为什么我要以科学的名义周游世界

伊特比很小。基本上就是一个公交车站,几栋房子,还有通往岩石峡谷的台阶。位于新墨西哥州空旷腹地的白沙导弹靶场,则更为斯巴达式。在那里,唯一的居民是对放射性物质着迷的蚂蚁和测试美国武器库中最新玩具的军事人员。

但这两个网站仍在我的科学遗愿清单上增色不少。Ytterby已被证明是地球上发现自然元素最丰富的来源,其中四个直接以斯德哥尔摩群岛边缘沉睡的小屋命名。白沙公园每年只对公众开放两次,坐落在沙漠中,被称为“死人之旅”。任何愿意从凤凰城驱车9个小时前来的人,都会得到一座黑色方尖碑的奖励,以纪念第一颗原子弹爆炸的地点。原子自拍很酷。

游客在白沙导弹靶场的图示

来源:©M-H Jeeves

在过去的几年里,我一直在研究一份令人讨厌的旅游陷阱清单,希望避开博物馆,看看构成我们科学遗产的真实地点。它把我带到了世界上一些非常奇怪的角落,去看一些非常晦涩的东西——从台湾到这个国家最高建筑顶部的730吨地震减震器,再到加州大学伯克利分校第一次分离钚的房间。有时候拍照很容易,比如我和第一只进入太空的猴子阿贝尔(Abel)的自拍,它被精心填充并保存在华盛顿特区。有时我被武装警卫赶走,比如我想去看恩里科·费米(Enrico Fermi)发现慢中子的鱼塘。有时,这一切都有点虎头蛇尾,就像我在第一条铁路线上的旅行(你最终会到达斯托克顿或达灵顿,这两个地方我都不推荐)。

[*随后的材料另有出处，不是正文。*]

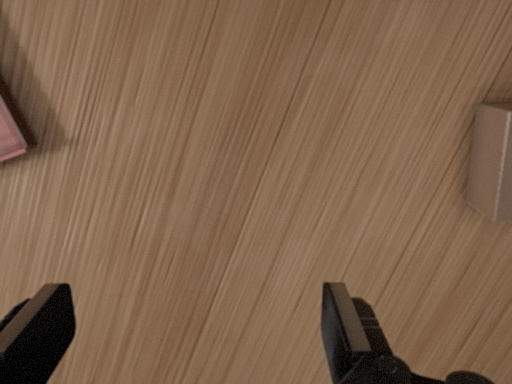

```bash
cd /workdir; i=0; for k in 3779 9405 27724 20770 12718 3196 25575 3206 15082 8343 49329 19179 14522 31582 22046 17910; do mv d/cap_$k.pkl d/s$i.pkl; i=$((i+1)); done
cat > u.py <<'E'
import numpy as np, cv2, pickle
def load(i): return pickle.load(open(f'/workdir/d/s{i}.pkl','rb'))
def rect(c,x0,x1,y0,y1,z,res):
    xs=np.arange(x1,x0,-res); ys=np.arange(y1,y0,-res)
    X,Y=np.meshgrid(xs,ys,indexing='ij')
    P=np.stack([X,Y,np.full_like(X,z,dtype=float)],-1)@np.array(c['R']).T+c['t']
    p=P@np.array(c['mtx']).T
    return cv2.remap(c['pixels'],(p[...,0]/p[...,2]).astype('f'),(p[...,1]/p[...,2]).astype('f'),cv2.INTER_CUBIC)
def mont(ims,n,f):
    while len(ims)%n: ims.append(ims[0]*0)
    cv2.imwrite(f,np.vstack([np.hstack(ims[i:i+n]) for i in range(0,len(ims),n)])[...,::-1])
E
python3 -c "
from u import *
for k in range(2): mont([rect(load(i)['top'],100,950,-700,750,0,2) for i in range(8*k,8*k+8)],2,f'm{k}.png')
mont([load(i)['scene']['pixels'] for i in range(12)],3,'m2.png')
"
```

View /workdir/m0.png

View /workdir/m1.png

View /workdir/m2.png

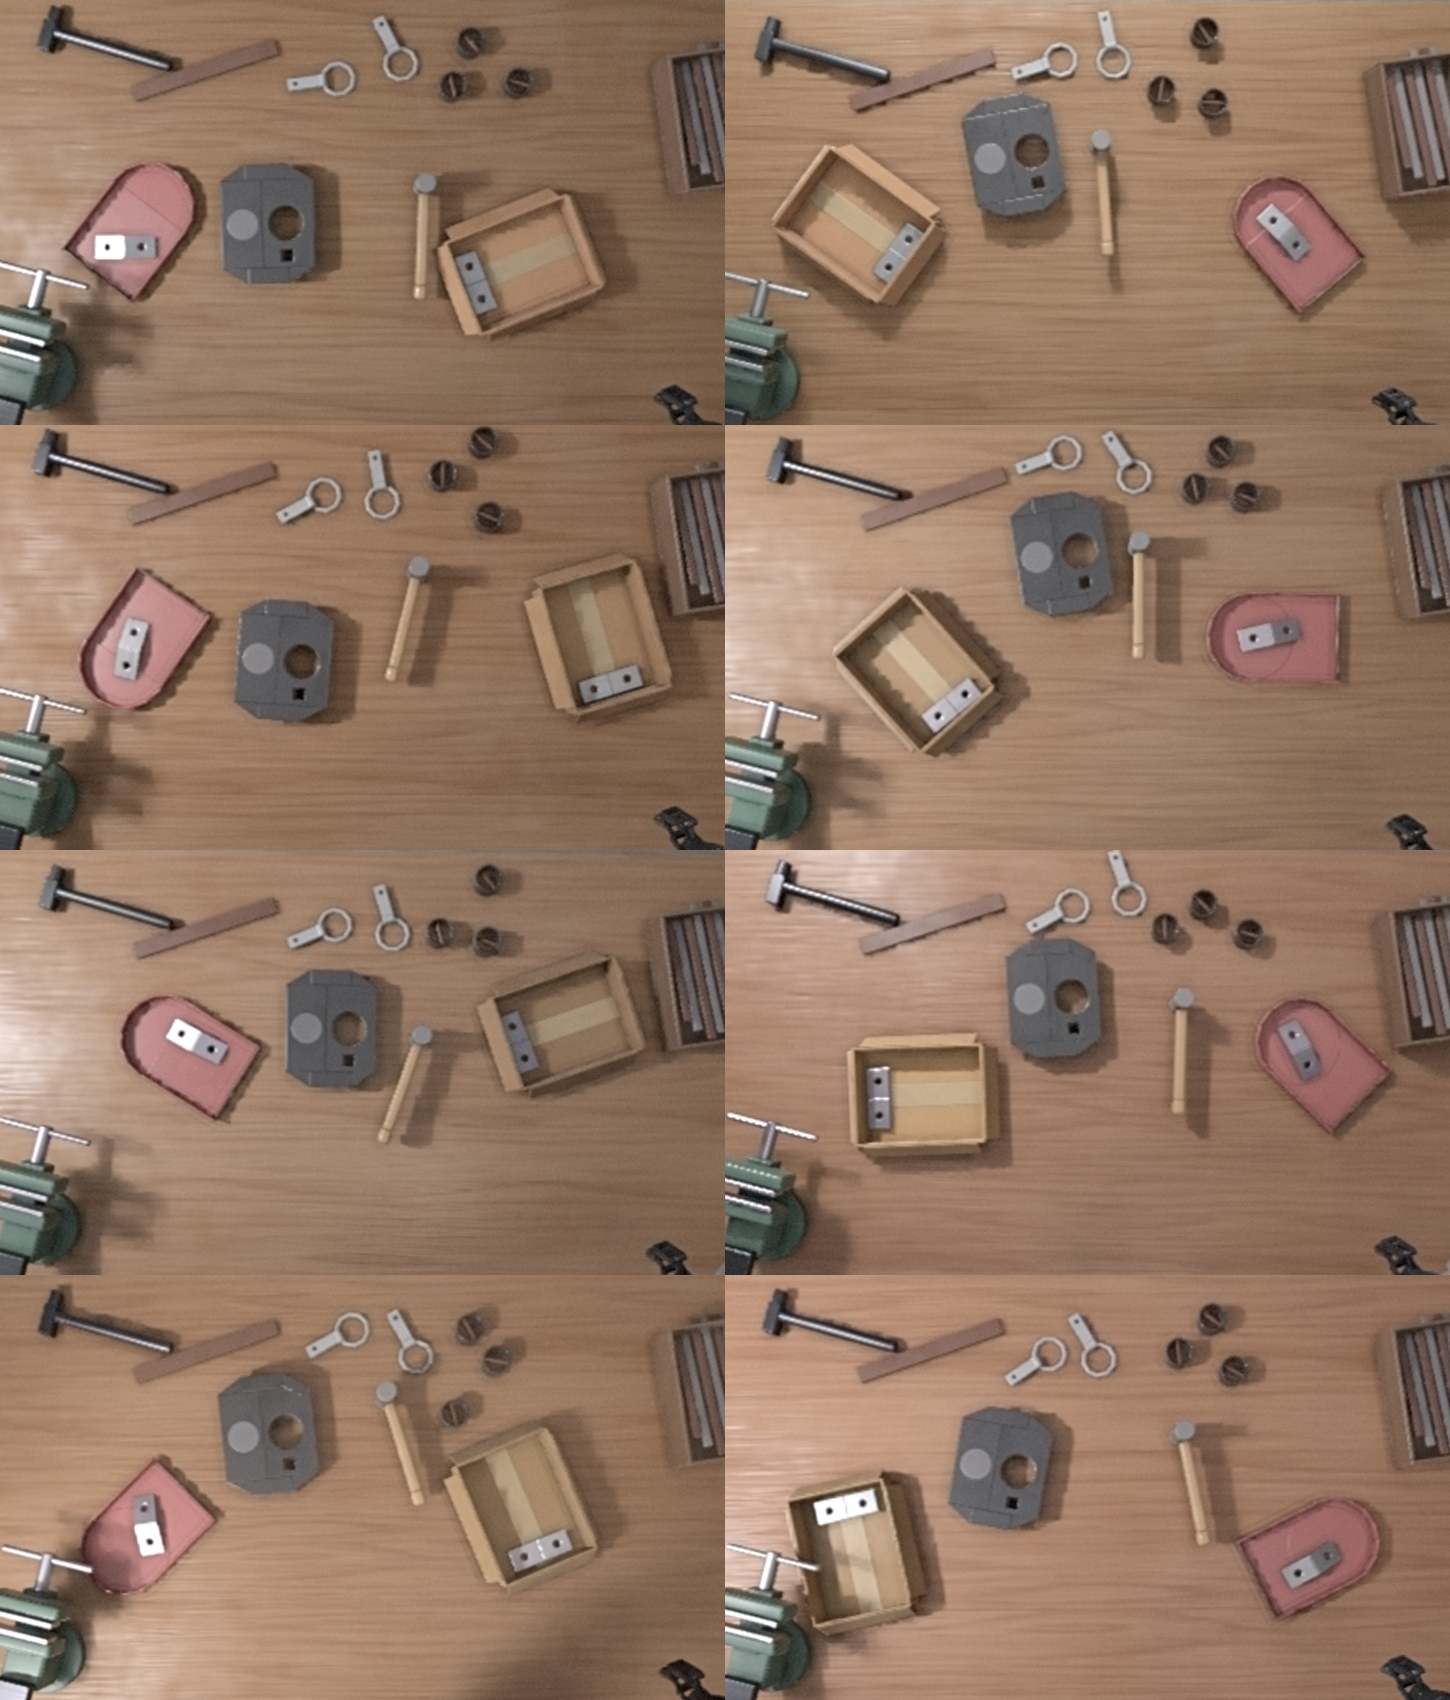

很难想象我不会为了一个小怪胎走多远。乘船到泰晤士河口去看蒙塞尔堡?我在那里。往返五小时去水晶宫看可怕得可笑的恐龙雕塑?算我一个。躲在剑桥的小巷里,呆呆地看着发现电子和中子的实验室(以及20米外庆祝DNA突破的酒吧)?有罪。我在利弗莫里姆广场(Livermorium Plaza,美国利弗莫尔利弗莫尔街116号)喝过咖啡,参观了最伟大的化学家玛丽·居里(Marie Curie)在华沙居住过的小房子。我曾经顶着40°C的酷暑,在日本和县走了一段化学元素牌匾的小路,一直走到113号元素所在的RIKEN的门口。如果打车更方便呢?

如果这个爱好听起来很奇怪(而且很贵……),那么你是对的。这也是在特权中游泳,对我的碳足迹来说是可怕的,而且完全错过了这些成就的要点。就像通往好莱坞明星住所的地图一样,对一个地理地点的偶像化,实际上与它所代表的成就几乎没有关系,这让人感到有些不舒服。

但这些朝圣是值得的,因为它们带来的冒险就像前往海滩或徒步安第斯山脉一样成熟、真实和原始。这里的人们、文化和壮观的地点都在提醒我们,科学是一个不断发展的实体,在希望、梦想和英勇的失败中,它是一个痛苦的人类。每一次旅行,我都觉得有必要走出去,更多地了解参与其中的个人,以及他们的时间和地点如何影响了我的发现。这次旅行是一种与历史保持联系的方式,也是一种欣赏人类已经走了多远的方式(尤其是当涉及到少数民族或科学领域的女性时,我们还需要走多远)。

还有更多的东西要看。苏格兰的斯特朗提安仍未被开发;在昆士兰大学无人目击的投球;希腊海岸上的一个弯弯曲曲的陆地——镁岛,无人问津。南美洲和中美洲、非洲和亚洲大草原的遗址迫切要求它们的化学遗产得到承认。科学是一个充满冒险的世界——它的宝藏就在那里等着我们去看。